Campaign 2016: Lessons Learned 

It's Election Day as I write this. If the polls are to be believed, the cover of this issue would have Hillary Clinton on it, but we won't make that decision until late Tuesday night, or maybe even Wednesday morning, after this column has gone to press. Nevertheless, as I look back at this extraordinary campaign year, I think there are several lessons we can take away.

Lesson one: The primary system is irrevocably broken, beginning with the ridiculous tradition of starting the campaign with the Iowa caucuses, where mostly white voters in a small, mostly white state meet in living rooms and gymnasiums to vote on a slate of five to 17 candidates. The winners of this silliness are declared "front-runners." Then the whole bunch moves on to another tiny, mostly white state — New Hampshire — and plays out the game again. This process is in no way reflective of the will of the majority of voters in either party. This is how you get a Donald Trump.

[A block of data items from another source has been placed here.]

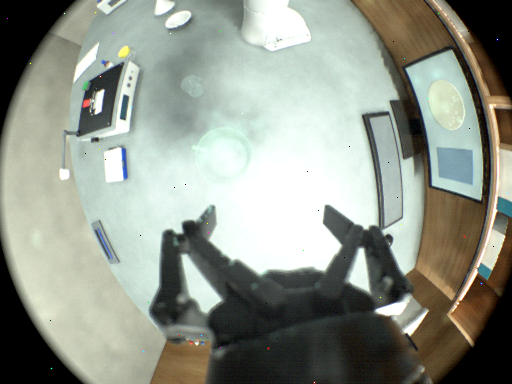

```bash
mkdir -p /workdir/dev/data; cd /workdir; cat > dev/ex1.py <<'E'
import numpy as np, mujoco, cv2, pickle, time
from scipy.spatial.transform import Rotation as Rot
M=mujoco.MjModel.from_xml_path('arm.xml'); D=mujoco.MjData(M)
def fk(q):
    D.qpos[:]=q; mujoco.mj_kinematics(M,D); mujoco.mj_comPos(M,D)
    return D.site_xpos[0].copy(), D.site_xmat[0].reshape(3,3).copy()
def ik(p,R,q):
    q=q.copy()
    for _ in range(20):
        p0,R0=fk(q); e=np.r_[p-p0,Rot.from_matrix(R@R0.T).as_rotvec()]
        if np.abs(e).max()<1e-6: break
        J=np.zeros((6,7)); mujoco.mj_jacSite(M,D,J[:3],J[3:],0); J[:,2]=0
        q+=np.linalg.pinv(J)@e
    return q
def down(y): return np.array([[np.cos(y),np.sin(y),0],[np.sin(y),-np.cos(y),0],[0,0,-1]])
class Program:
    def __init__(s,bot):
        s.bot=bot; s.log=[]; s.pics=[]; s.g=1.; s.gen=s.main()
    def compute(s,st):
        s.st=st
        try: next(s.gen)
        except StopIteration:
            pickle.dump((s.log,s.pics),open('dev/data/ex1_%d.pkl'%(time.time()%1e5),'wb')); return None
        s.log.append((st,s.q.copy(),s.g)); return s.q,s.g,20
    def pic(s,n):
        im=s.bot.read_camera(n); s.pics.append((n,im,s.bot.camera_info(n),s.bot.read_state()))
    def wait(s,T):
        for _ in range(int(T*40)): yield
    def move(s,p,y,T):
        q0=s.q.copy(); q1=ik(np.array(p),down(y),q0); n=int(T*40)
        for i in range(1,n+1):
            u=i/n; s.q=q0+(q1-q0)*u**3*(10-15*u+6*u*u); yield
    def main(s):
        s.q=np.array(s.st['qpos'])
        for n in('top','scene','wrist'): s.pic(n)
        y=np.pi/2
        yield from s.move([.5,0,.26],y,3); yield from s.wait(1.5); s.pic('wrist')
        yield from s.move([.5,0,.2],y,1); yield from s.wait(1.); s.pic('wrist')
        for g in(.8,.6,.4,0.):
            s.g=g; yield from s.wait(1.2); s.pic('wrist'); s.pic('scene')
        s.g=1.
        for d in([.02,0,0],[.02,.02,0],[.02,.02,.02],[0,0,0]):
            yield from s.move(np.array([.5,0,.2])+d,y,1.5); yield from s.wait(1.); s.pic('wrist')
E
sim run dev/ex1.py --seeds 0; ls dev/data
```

I've written about this before, but my solution would be to have four primary election dates, one for each time zone, maybe two weeks apart. Candidates could campaign in the east for a few weeks, then move on to the midwest, etc. Scramble the order of the time zones every four years. Make the primaries reflective of the will of a broad majority of the two parties' voters, not the passions of a motivated fringe element in a single state.

Second, the media are suckers for an outrageous candidate. Donald Trump showed future candidates how to game the press, especially network and cable television. He spent nothing on advertising but received millions of dollars worth of publicity and air time merely by being willing to say anything. Once the national media learned that Trump coverage meant higher ratings clicks, the process accelerated and fed upon itself. Higher ratings and more website clicks mean more revenue. Trump was a profit driver for Big Media.

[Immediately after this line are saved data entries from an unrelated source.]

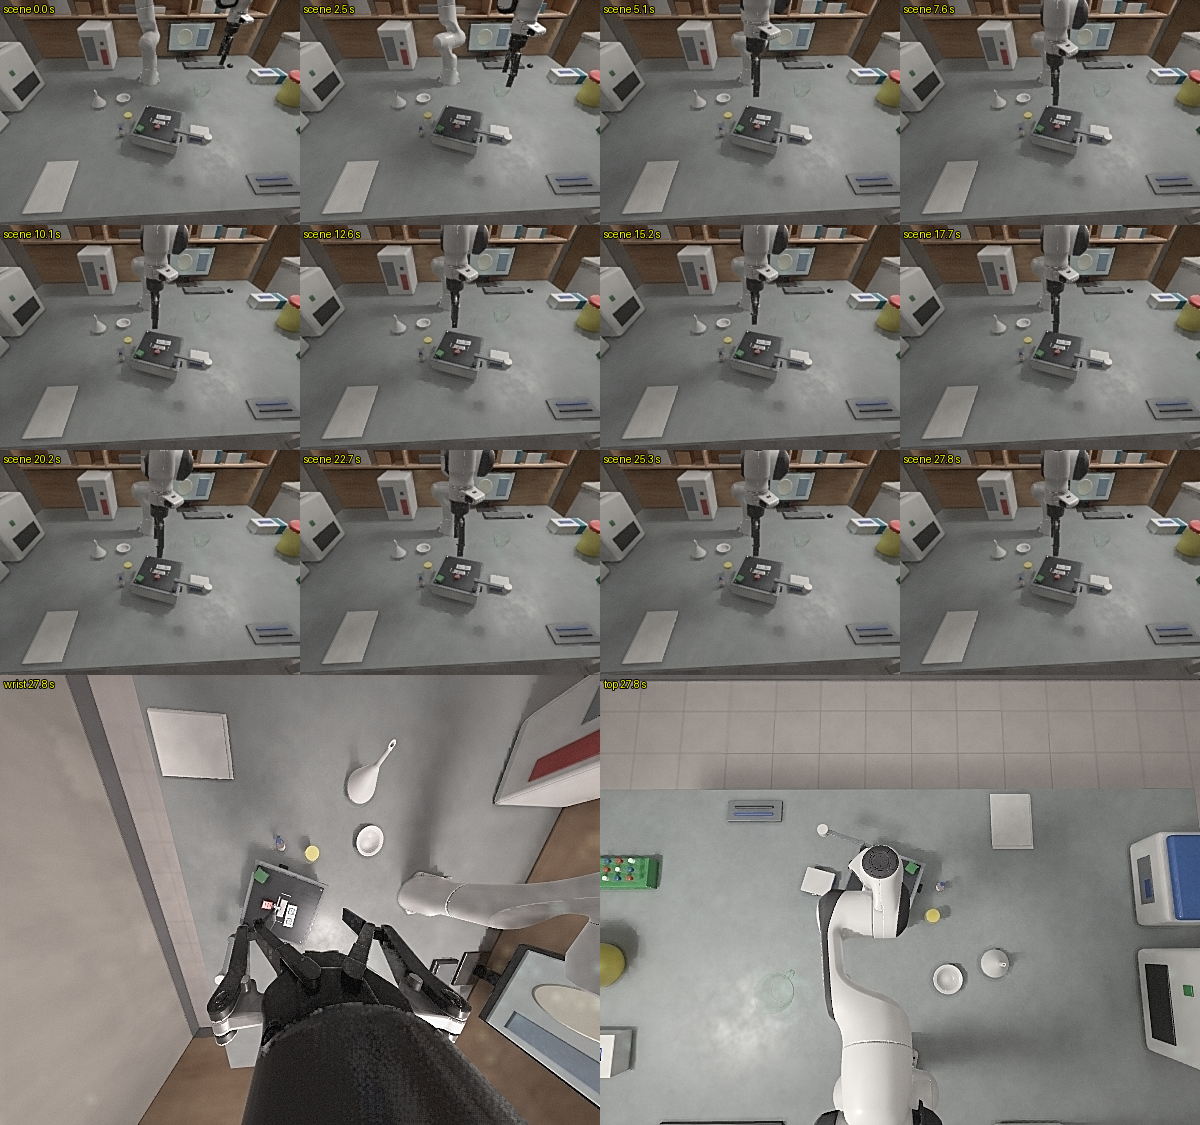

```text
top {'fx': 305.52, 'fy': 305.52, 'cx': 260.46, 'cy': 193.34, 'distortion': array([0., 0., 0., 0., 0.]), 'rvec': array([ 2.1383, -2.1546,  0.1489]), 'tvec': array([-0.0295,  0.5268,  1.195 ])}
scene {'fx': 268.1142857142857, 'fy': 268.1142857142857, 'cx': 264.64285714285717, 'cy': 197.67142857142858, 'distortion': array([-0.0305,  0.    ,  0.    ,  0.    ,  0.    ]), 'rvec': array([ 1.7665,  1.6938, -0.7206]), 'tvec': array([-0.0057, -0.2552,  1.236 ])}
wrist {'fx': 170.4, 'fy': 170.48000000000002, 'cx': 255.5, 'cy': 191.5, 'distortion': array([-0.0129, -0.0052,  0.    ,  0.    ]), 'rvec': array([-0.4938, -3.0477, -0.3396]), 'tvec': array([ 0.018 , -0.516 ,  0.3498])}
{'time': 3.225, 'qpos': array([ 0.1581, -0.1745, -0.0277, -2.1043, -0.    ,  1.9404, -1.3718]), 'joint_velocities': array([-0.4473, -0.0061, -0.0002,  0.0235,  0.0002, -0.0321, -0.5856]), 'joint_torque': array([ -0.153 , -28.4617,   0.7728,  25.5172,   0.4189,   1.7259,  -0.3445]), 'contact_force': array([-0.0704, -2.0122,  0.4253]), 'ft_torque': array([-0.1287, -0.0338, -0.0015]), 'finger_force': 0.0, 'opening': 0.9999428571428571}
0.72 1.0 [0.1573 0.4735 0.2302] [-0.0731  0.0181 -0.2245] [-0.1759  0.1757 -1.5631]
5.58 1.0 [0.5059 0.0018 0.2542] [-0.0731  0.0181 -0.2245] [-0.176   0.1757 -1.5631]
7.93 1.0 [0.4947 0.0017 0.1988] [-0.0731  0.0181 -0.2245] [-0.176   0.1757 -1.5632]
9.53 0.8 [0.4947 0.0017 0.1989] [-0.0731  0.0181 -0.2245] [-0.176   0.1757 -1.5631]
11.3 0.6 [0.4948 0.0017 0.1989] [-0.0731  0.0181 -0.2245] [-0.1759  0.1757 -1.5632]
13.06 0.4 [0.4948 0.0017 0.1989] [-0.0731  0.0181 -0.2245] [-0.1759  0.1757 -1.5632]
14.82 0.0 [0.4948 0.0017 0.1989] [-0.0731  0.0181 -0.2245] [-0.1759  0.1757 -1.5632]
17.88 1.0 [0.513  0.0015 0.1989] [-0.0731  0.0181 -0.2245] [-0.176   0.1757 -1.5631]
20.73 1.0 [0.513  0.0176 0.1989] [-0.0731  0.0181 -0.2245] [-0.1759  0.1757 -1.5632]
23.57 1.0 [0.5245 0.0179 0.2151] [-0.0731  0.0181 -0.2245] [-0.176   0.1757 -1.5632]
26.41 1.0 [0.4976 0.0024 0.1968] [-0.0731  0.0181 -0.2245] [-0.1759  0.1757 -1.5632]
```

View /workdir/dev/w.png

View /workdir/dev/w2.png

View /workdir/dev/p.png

Third, fact-checkers are pretty much irrelevant. People will believe what they want to believe, regardless of any evidence to the contrary. One national newspaper reporter kept a daily post of "false things Donald Trump said today." Most days, it was well over 50. It didn't matter.

On the final day of the campaign, Trump told a rally audience that he'd once won "Michigan's Man of the Year" award. Journalists were unable to find any record that such an award existed, much less that Trump won it. The lie wasn't even mentioned on the national news that evening.

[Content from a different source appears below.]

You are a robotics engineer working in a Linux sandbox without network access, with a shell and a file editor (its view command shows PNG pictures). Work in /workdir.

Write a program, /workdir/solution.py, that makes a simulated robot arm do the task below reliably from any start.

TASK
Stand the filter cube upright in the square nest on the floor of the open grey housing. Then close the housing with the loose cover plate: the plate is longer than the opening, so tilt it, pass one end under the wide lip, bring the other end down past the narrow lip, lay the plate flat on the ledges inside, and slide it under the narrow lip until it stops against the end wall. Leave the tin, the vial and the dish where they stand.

Fourth, we learned which Republicans have integrity, which ones are craven sellouts, and which ones don't have the courage to be either. Lindsey Graham, John Kasich, Jeb Bush, and many other Republicans were notable for their refusal to support their party's horrible candidate. Paul Ryan, John McCain, Marco Rubio, Ted Cruz, Chris Christie, and others were notable for their weakness, endorsing a man who had viciously and recklessly insulted them and/or their families. Worst of all were those Republicans who refused to endorse or not endorse, those who kept quiet the entire campaign, hoping we wouldn't notice. Lamar Alexander and Bob Corker, I'm talking to you. I hope Tennessee voters remember what cowards you were during this pivotal election.

And finally, if against all predictions, Donald Trump wins the presidency, we will have learned that the polling industry is now utterly worthless, and, more importantly, that America has truly lost its mind, its heart, and its soul.